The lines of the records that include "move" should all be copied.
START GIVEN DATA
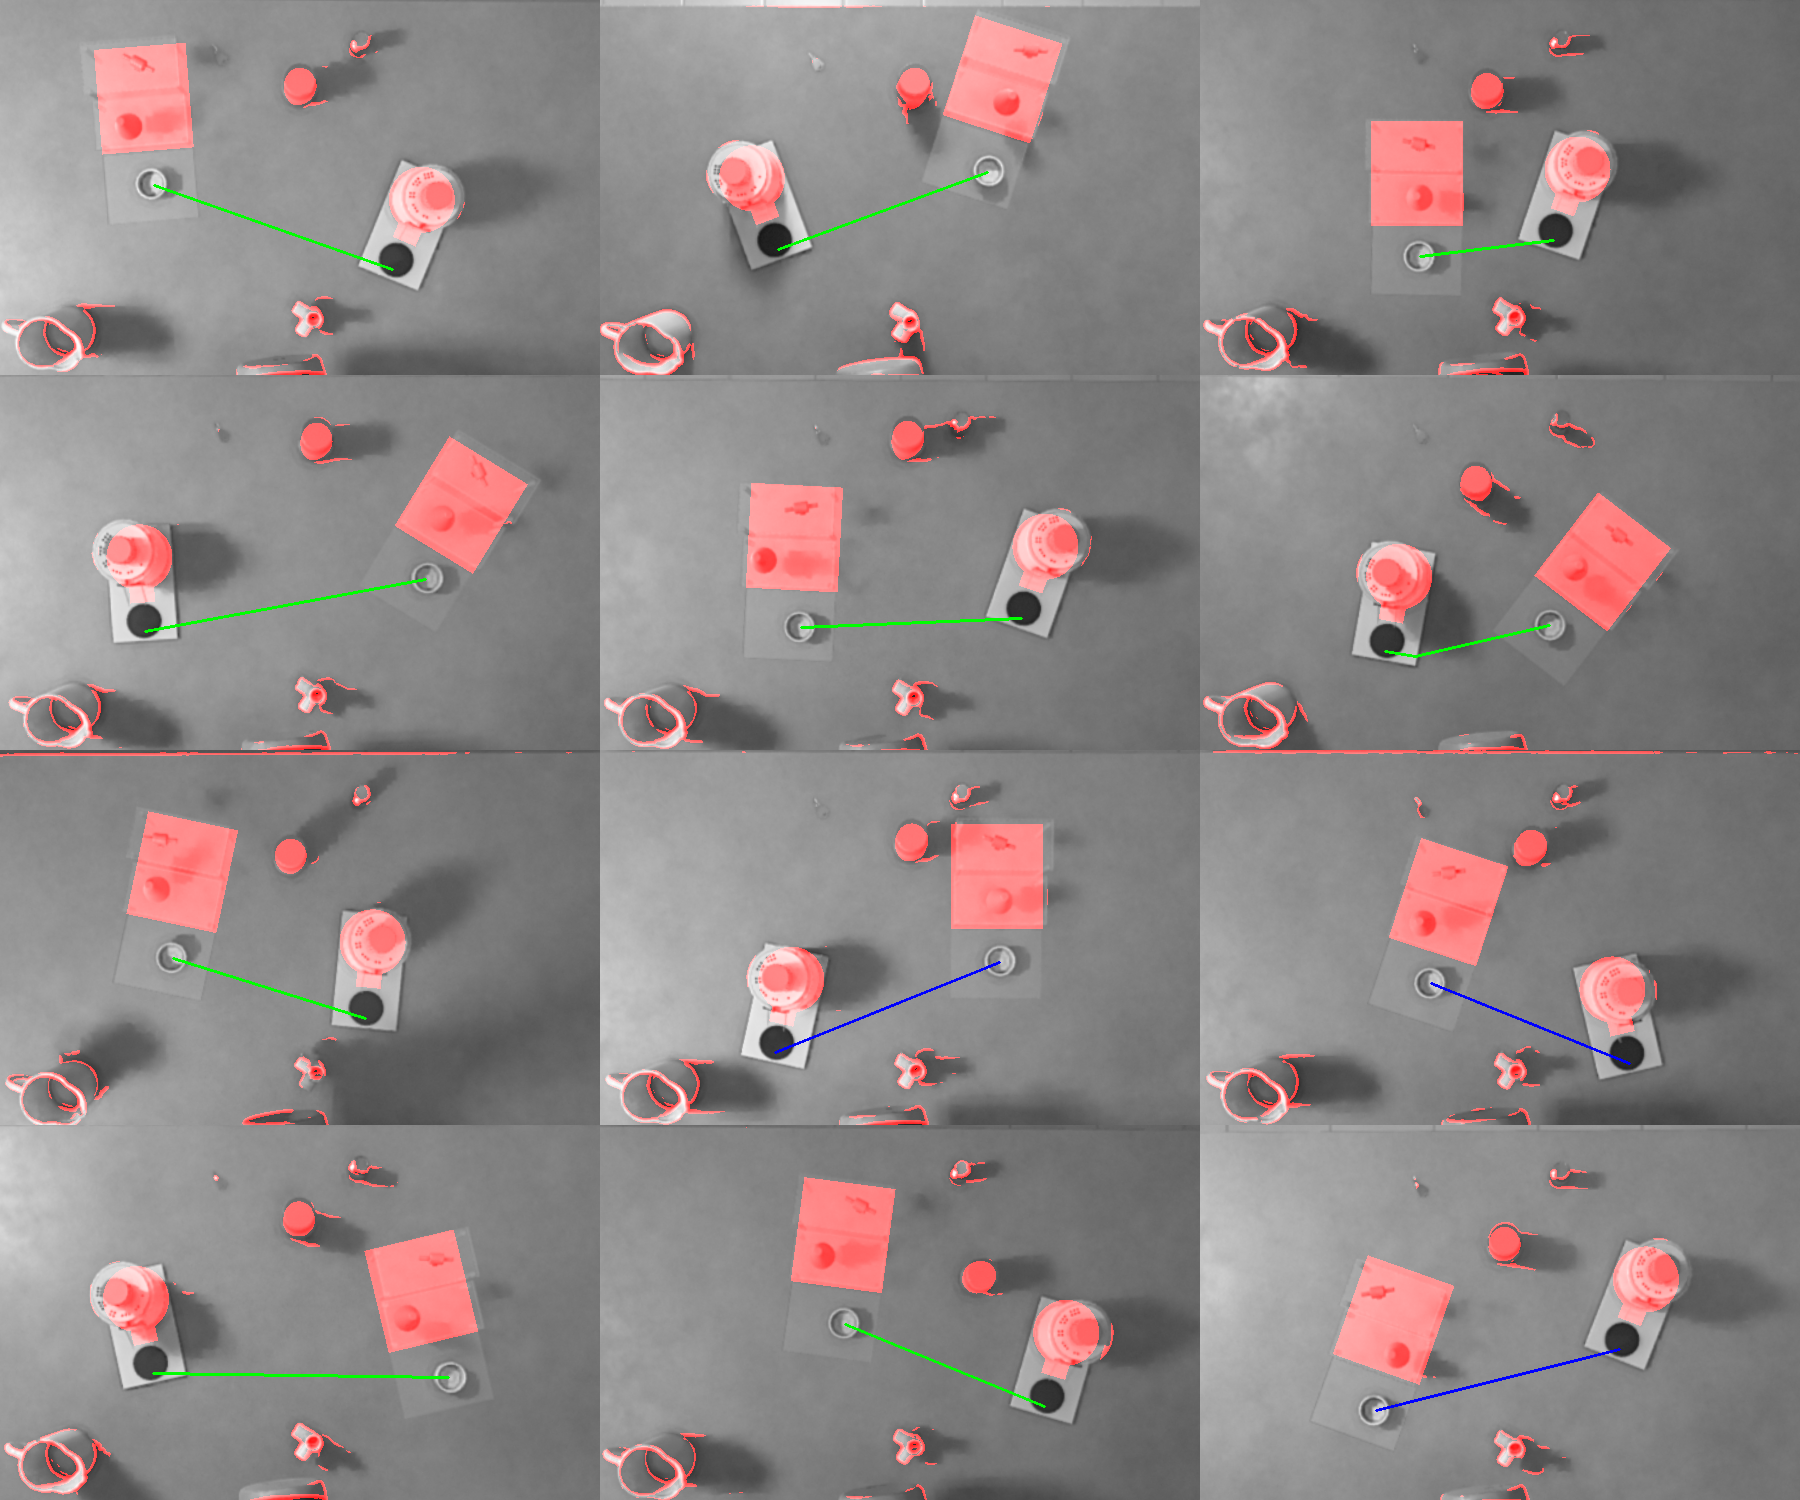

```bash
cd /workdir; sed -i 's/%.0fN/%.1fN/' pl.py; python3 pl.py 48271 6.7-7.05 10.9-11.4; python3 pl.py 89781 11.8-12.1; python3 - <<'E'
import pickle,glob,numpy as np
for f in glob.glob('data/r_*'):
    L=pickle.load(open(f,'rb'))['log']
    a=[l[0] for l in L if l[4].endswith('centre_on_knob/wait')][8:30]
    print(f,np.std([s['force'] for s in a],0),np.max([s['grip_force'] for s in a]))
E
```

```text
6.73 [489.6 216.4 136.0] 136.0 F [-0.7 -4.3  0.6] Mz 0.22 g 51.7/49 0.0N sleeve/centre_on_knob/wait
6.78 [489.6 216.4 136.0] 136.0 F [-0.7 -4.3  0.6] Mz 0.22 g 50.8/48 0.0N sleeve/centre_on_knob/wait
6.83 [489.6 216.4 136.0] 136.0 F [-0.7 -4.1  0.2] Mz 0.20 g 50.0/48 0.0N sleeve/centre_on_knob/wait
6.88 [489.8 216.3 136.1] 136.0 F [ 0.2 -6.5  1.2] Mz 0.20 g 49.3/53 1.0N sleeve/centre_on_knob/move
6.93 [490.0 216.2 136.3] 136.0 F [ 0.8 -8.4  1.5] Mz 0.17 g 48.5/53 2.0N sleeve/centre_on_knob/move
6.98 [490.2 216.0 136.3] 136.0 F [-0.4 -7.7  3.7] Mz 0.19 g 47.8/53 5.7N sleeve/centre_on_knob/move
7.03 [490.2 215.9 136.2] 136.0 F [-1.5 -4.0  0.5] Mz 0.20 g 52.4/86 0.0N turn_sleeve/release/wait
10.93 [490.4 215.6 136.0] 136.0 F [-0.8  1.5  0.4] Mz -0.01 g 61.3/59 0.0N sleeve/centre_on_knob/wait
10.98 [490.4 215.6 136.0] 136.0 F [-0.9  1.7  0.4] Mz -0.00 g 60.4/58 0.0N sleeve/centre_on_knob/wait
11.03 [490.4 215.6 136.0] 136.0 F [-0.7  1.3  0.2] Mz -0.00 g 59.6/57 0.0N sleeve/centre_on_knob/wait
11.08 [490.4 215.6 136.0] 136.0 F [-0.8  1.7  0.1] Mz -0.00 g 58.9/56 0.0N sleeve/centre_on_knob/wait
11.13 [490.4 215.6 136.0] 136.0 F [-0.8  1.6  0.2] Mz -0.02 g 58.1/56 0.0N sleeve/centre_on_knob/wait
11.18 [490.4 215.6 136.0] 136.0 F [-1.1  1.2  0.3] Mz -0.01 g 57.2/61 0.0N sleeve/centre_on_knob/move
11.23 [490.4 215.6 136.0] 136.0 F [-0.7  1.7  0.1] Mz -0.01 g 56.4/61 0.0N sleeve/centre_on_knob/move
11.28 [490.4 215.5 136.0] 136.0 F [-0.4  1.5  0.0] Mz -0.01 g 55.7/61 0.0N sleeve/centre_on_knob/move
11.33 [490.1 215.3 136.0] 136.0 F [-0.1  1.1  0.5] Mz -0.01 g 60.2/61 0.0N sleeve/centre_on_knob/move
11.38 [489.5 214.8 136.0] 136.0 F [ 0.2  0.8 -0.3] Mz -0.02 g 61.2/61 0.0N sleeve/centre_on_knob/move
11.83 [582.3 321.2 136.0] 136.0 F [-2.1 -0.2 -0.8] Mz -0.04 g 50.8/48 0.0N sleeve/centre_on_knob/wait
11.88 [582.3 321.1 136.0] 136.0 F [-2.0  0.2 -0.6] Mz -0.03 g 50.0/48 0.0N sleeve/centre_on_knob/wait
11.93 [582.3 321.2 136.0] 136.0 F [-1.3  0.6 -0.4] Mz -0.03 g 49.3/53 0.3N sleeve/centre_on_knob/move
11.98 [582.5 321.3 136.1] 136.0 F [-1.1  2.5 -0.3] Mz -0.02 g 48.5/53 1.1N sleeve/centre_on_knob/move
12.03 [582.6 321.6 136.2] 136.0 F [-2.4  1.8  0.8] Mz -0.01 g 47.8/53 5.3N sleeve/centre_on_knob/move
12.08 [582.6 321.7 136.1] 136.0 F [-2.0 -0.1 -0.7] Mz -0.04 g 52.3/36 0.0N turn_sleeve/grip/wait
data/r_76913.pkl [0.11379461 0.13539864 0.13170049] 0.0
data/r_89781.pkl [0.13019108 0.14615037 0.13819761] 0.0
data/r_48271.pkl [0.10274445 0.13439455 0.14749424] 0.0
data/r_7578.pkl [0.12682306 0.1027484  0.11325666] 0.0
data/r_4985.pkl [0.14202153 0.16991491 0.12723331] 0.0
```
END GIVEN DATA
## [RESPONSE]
6.88 [489.8 216.3 136.1] 136.0 F [ 0.2 -6.5  1.2] Mz 0.20 g 49.3/53 1.0N sleeve/centre_on_knob/move
6.93 [490.0 216.2 136.3] 136.0 F [ 0.8 -8.4  1.5] Mz 0.17 g 48.5/53 2.0N sleeve/centre_on_knob/move
6.98 [490.2 216.0 136.3] 136.0 F [-0.4 -7.7  3.7] Mz 0.19 g 47.8/53 5.7N sleeve/centre_on_knob/move
11.18 [490.4 215.6 136.0] 136.0 F [-1.1  1.2  0.3] Mz -0.01 g 57.2/61 0.0N sleeve/centre_on_knob/move
11.23 [490.4 215.6 136.0] 136.0 F [-0.7  1.7  0.1] Mz -0.01 g 56.4/61 0.0N sleeve/centre_on_knob/move
11.28 [490.4 215.5 136.0] 136.0 F [-0.4  1.5  0.0] Mz -0.01 g 55.7/61 0.0N sleeve/centre_on_knob/move
11.33 [490.1 215.3 136.0] 136.0 F [-0.1  1.1  0.5] Mz -0.01 g 60.2/61 0.0N sleeve/centre_on_knob/move
11.38 [489.5 214.8 136.0] 136.0 F [ 0.2  0.8 -0.3] Mz -0.02 g 61.2/61 0.0N sleeve/centre_on_knob/move
11.93 [582.3 321.2 136.0] 136.0 F [-1.3  0.6 -0.4] Mz -0.03 g 49.3/53 0.3N sleeve/centre_on_knob/move
11.98 [582.5 321.3 136.1] 136.0 F [-1.1  2.5 -0.3] Mz -0.02 g 48.5/53 1.1N sleeve/centre_on_knob/move
12.03 [582.6 321.6 136.2] 136.0 F [-2.4  1.8  0.8] Mz -0.01 g 47.8/53 5.3N sleeve/centre_on_knob/move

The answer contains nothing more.